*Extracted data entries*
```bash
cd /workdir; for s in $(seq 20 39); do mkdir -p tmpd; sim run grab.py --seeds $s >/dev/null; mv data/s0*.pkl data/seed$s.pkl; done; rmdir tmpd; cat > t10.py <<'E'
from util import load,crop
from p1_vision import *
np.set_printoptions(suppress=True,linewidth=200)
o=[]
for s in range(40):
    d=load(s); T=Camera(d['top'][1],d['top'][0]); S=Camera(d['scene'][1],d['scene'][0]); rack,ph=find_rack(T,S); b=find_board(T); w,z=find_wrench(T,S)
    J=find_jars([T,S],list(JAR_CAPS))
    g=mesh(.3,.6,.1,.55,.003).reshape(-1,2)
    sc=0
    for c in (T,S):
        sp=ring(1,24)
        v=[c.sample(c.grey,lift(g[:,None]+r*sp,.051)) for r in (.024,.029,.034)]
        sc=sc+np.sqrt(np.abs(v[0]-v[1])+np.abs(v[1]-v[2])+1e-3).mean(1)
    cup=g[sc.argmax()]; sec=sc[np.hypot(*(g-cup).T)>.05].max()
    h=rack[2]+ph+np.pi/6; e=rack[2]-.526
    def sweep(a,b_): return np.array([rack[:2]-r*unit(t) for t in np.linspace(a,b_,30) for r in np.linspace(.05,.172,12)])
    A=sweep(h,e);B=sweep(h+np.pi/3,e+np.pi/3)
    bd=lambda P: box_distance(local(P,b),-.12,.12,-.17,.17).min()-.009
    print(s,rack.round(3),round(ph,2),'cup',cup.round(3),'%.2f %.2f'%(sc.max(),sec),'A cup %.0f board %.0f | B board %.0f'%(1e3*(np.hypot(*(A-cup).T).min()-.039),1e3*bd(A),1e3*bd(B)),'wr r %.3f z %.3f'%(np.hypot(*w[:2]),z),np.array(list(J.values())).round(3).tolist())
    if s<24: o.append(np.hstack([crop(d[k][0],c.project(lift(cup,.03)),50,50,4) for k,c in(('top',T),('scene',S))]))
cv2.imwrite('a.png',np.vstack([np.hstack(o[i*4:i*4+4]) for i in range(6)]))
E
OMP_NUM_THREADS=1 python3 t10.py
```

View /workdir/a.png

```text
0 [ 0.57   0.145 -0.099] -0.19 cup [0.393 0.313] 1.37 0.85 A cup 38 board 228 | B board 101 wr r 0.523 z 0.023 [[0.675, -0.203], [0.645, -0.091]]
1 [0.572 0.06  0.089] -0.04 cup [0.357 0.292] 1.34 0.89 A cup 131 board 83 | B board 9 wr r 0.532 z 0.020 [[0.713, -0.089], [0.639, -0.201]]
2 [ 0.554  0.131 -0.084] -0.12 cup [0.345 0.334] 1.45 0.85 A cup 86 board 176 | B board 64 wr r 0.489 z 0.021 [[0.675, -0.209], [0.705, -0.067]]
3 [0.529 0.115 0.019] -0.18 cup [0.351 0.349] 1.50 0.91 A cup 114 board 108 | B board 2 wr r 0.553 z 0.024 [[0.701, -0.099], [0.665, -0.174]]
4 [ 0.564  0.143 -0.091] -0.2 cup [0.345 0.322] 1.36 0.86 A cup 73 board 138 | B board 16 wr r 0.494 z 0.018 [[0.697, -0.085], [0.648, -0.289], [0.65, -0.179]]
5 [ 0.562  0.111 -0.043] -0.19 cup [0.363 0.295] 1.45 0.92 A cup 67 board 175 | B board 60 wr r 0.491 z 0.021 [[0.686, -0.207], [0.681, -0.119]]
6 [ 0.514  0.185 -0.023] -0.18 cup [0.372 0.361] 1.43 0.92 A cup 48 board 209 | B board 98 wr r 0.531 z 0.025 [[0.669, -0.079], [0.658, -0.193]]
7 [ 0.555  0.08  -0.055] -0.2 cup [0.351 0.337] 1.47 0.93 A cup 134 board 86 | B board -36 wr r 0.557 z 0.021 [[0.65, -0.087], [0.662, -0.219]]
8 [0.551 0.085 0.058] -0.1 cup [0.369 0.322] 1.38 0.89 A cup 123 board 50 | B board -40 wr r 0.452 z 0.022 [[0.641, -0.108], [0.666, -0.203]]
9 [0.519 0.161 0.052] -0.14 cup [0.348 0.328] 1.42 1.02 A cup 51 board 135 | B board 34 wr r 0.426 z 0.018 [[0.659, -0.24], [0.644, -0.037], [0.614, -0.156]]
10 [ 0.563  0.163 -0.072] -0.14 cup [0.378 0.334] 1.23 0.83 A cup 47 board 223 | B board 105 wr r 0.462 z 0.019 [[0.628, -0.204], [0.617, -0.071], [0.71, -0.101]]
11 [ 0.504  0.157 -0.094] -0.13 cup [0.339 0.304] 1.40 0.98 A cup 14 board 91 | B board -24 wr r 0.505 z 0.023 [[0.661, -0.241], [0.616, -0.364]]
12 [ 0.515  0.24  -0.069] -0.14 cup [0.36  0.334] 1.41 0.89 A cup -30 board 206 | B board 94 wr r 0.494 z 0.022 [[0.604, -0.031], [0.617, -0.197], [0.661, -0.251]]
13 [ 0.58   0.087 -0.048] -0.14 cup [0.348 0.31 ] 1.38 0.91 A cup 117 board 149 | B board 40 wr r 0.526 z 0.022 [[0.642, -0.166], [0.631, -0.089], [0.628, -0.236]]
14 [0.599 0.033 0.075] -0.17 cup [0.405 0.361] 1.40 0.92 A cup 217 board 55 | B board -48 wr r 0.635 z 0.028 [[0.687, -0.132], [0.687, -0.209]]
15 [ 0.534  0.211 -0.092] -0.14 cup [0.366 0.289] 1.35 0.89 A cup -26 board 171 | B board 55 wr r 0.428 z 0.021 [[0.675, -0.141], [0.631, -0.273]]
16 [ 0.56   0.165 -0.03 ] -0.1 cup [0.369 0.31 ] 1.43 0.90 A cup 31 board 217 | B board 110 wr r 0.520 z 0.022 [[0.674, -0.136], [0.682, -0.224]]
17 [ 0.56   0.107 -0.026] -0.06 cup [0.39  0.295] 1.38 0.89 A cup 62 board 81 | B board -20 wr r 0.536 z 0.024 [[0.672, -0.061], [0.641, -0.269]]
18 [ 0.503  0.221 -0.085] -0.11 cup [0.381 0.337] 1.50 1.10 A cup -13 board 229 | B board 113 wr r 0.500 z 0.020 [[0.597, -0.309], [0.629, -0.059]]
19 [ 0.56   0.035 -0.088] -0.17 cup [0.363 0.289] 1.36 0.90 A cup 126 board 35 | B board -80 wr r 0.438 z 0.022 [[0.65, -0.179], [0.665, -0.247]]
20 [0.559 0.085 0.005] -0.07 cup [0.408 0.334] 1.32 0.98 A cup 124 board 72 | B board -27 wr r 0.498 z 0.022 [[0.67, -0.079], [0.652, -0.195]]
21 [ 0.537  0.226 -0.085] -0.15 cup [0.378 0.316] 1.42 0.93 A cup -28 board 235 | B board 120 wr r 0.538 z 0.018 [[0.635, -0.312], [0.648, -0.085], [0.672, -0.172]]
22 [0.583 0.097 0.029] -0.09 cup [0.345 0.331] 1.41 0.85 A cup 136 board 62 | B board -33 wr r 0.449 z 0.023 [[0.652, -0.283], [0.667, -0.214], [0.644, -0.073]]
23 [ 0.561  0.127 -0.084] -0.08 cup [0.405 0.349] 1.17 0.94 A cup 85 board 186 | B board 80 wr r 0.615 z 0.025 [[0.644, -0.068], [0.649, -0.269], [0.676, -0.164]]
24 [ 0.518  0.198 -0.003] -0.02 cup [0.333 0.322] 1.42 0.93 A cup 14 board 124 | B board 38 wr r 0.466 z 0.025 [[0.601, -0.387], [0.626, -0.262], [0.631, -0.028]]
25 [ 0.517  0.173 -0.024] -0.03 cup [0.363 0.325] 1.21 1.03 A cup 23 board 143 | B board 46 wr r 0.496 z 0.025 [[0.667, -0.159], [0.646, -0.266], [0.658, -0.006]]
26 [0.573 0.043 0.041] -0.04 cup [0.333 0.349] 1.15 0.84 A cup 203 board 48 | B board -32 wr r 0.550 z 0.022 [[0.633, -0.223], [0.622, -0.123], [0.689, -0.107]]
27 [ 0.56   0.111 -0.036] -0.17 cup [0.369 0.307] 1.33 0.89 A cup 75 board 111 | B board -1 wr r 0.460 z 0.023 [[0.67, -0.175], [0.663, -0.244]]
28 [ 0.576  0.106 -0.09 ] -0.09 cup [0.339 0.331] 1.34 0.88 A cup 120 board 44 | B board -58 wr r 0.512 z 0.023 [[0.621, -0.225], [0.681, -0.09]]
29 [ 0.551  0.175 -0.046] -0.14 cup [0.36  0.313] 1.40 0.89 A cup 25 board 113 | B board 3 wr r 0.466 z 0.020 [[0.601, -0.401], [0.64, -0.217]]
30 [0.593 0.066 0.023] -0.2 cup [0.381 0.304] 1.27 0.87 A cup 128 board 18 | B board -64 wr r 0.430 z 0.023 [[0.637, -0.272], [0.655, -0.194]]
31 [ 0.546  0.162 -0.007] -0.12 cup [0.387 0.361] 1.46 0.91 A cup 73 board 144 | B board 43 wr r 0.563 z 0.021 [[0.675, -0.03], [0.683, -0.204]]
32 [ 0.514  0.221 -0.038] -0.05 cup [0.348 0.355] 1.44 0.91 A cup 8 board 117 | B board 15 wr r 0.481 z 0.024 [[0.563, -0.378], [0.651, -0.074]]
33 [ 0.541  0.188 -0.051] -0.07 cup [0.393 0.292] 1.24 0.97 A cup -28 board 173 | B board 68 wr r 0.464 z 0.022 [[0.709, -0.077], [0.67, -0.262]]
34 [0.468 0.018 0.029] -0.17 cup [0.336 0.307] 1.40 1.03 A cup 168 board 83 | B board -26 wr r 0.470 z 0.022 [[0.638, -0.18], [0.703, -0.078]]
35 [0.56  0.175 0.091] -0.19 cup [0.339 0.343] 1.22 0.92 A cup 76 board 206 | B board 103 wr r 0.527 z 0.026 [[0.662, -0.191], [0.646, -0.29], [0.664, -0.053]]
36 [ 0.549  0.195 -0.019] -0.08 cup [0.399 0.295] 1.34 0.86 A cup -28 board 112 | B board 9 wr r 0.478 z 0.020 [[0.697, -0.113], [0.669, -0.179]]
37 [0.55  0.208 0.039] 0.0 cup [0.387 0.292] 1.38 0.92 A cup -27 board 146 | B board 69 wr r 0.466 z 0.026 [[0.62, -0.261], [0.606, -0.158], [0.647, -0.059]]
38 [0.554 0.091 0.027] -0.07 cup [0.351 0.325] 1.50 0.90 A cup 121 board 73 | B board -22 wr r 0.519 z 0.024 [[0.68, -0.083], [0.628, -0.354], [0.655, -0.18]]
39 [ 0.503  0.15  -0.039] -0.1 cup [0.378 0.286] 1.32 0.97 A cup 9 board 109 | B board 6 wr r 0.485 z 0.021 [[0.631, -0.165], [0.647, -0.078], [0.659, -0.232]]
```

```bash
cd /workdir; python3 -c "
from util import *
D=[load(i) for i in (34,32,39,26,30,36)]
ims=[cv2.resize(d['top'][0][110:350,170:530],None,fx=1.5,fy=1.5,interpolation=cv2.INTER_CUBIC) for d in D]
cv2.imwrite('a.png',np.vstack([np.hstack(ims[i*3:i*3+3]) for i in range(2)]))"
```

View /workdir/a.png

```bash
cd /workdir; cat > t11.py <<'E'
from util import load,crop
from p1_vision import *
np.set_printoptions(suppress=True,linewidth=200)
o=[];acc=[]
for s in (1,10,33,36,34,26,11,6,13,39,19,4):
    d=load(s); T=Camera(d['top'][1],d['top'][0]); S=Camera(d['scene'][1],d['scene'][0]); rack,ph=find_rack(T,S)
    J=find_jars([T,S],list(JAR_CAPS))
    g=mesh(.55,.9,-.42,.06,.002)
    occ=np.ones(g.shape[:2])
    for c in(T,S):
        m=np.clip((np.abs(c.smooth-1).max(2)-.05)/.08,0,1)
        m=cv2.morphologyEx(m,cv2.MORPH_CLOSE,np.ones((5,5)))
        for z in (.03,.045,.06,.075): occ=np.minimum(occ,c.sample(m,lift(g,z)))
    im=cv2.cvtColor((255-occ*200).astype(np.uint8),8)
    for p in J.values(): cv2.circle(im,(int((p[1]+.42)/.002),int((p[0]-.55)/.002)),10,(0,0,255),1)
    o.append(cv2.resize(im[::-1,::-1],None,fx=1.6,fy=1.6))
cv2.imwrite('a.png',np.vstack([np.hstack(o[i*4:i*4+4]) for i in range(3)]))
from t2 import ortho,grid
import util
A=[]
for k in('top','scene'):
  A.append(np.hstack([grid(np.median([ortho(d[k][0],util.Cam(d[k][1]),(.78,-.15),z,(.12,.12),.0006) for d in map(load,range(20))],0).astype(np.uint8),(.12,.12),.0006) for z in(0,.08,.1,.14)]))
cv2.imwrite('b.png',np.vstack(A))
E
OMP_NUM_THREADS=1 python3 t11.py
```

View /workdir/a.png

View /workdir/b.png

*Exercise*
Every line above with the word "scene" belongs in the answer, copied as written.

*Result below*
    d=load(s); T=Camera(d['top'][1],d['top'][0]); S=Camera(d['scene'][1],d['scene'][0]); rack,ph=find_rack(T,S); b=find_board(T); w,z=find_wrench(T,S)
    if s<24: o.append(np.hstack([crop(d[k][0],c.project(lift(cup,.03)),50,50,4) for k,c in(('top',T),('scene',S))]))
    d=load(s); T=Camera(d['top'][1],d['top'][0]); S=Camera(d['scene'][1],d['scene'][0]); rack,ph=find_rack(T,S)
for k in('top','scene'):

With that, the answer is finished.